Proof my cynacism is warranted:

"But I can think of nowhere on earth where the people truly rule even though in most countries there is at least the pretence that they do. Elections are held at regular or semi-regular intervals and the people are asked to choose representatives from a narrow array of candidates chosen by special interest groups about whom they almost never know anything and whose credentials for the job are almost always highly suspect."
Jenny says: You know, I get really contemplative when my stomach is shooting poison out my ass. Jenny says: I just wanted to tell someone that. Rub says: that is beautiful Jenny says: truly a masterpiece of quotation.

What the US president wants us to forget

It sounds interesting.
Asia Carrera fixing her computer topless

Tuesday, October 08, 2002

die puny humans

I'm a cynic. (Part 1)

When I watch the news or read the paper I can't help but think about what's being left out. I start to wonder who paid whom off to keep the story out of the headlines. When Rick Springfield was arrested for beating his wife last summer no one in Vegas heard about it. At the time it happened I was in Texas and they spent five minutes of their 30 minutes to cover this story.
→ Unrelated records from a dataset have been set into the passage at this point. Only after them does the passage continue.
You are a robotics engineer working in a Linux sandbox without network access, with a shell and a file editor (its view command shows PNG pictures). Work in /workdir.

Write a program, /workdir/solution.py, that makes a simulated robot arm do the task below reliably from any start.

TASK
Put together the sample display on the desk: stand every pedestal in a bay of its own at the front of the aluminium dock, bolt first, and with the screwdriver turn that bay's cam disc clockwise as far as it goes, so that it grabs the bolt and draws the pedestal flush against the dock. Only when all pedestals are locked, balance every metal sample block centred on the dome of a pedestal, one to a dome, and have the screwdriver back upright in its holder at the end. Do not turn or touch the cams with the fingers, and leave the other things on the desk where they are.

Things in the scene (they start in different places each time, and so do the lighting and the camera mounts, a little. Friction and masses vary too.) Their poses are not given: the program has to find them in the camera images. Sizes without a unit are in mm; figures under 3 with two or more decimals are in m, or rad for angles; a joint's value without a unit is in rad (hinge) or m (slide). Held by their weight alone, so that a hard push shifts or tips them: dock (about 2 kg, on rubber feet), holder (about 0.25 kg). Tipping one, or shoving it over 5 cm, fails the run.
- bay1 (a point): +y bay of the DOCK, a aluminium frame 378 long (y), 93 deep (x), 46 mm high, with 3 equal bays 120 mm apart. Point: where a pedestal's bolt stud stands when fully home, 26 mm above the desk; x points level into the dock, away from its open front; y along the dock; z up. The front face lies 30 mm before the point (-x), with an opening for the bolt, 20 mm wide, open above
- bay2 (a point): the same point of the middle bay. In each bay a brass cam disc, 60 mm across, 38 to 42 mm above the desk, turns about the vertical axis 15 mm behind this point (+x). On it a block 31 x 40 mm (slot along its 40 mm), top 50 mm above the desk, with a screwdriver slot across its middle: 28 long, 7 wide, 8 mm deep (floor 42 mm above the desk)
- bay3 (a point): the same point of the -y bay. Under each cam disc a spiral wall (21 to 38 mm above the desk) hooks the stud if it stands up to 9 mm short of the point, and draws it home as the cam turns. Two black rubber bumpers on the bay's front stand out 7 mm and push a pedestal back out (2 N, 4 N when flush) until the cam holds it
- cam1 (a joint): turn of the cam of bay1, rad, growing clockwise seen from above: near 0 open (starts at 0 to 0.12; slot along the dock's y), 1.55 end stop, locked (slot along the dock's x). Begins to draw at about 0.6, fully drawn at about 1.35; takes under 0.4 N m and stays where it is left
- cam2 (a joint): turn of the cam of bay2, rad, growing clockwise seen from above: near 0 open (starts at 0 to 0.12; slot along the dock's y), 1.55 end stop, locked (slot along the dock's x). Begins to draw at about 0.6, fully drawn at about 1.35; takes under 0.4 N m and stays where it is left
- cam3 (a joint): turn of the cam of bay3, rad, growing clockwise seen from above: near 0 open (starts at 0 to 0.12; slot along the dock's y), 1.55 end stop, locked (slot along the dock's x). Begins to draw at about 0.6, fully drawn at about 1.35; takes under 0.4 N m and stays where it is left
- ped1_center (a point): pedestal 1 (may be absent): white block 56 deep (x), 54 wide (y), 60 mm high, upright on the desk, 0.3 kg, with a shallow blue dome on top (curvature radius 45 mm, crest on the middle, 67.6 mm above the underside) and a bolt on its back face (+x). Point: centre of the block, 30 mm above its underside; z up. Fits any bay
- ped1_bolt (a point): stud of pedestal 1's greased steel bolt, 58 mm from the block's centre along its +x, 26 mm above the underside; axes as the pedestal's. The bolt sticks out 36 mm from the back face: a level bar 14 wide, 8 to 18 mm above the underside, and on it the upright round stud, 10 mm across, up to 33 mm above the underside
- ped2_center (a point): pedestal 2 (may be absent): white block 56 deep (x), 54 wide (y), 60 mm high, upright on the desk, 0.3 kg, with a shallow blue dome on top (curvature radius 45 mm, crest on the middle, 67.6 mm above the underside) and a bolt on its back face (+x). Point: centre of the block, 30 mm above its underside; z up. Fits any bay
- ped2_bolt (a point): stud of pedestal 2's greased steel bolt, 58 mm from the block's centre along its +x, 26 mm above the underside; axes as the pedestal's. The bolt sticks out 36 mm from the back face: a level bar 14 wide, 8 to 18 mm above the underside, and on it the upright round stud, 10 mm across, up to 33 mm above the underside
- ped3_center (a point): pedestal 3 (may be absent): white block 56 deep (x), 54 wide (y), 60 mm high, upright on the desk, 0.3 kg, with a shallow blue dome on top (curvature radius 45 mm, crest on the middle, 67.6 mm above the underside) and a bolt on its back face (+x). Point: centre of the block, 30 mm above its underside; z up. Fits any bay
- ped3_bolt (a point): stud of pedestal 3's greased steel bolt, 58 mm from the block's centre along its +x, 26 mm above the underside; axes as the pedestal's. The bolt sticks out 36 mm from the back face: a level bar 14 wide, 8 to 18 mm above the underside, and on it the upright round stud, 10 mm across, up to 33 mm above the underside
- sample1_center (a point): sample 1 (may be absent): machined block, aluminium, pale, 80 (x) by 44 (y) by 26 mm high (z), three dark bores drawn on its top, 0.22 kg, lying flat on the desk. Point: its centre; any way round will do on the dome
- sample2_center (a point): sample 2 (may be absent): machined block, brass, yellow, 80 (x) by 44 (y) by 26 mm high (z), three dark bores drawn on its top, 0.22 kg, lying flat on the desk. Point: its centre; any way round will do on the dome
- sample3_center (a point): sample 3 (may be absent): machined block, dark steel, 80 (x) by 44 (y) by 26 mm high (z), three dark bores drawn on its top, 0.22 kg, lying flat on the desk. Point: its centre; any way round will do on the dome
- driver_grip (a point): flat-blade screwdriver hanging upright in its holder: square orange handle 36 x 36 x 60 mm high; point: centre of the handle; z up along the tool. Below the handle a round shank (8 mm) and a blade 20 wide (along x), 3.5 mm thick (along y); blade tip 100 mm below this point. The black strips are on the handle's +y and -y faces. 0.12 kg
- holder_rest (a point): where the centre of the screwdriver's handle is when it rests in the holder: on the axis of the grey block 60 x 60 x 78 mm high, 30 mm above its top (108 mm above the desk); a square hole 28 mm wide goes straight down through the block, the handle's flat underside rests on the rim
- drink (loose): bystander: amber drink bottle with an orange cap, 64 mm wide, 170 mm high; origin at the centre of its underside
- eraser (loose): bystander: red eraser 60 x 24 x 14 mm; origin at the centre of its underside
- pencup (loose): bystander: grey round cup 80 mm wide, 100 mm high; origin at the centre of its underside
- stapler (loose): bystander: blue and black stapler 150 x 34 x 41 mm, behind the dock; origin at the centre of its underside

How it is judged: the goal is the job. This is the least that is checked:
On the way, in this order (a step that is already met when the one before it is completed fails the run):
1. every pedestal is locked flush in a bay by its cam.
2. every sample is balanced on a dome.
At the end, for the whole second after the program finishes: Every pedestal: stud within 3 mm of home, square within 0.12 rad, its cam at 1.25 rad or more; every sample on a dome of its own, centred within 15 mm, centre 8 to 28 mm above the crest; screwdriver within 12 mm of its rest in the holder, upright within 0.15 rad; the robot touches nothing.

If you read The Mercury and think "I'm hip and alternative," think again. They are owned by Stephens Media Group which also owns The Review Journal. Just go here and check the bottom left hand corner. The RJ is well known for reporting biased news. Not to mention leaving entire stories out because someone made a sizeable donation. I personally like the Las Vegas weekly. With the LV weekly even my voice is heard.

And then we were like "whoa!"

One of the major issues with my site is that I don't let people know anything about me. One reason I don't tell stories is because I can't remember names. If I said "...that one time with that one girl and that dude..." my stories would be pretty boring.

Saturday, October 05, 2002

Jcoffi, Hi It's Jennifer (SPAM)

Hi there! I got your email from Jennifer and I just wanted to tell you strait up, I really like 2 F*CK! She told me u're into f*ckin' too. Lets hookup for a juicy weekend (maybe even this weekend) and cum together! Click Here To See My Site! can't wait to f*ck like rabbits, Jen Click Here To See My Site!

Computers are stupid.

OK, I installed 512 PC2100 in my computer, first it came up 128 megs short (512 + 256 + 256 = 896 = fucked up), after checking to see what chip was messed up, the 128 missing megs finally came back. I rebooted the computer a few times and still showed 1024megs, I was happy. I bring up AIM and I start get errors that the program is corrupted and I should run check desk. Well, it's been a while since I've done that so I thought I had a free afternoon, instead of bettering myself by reading the Tao Te Ching or The Art of War I'll work on my computer. Ran check desk and now I got svchost.exe coming up and eating a meg of memory a second. I tried to installed Service Pack 1 (using XP Pro), and of course it didn't like my serial number. So if anybody knows how to fix this short of being reinstalling XP let me know.

Tuesday, October 01, 2002

Finally

Last Night

Last night Jenny and I left her house to go to Fiesta for some food and to watch the rest of Monday night football. As were driving down Boulder Highway a man starts to pull out of Boulder Station in front of us. Then he stops as if he saw us and realised we would have hit him. Then he pulls out anyway and we hit him. Everyone is ok. My brand new car is pretty bashed up. They may total it. I spent a few hours in the hospital to make sure everything was ok. I don't feel like putting more right now. I may edit this later and add the rest.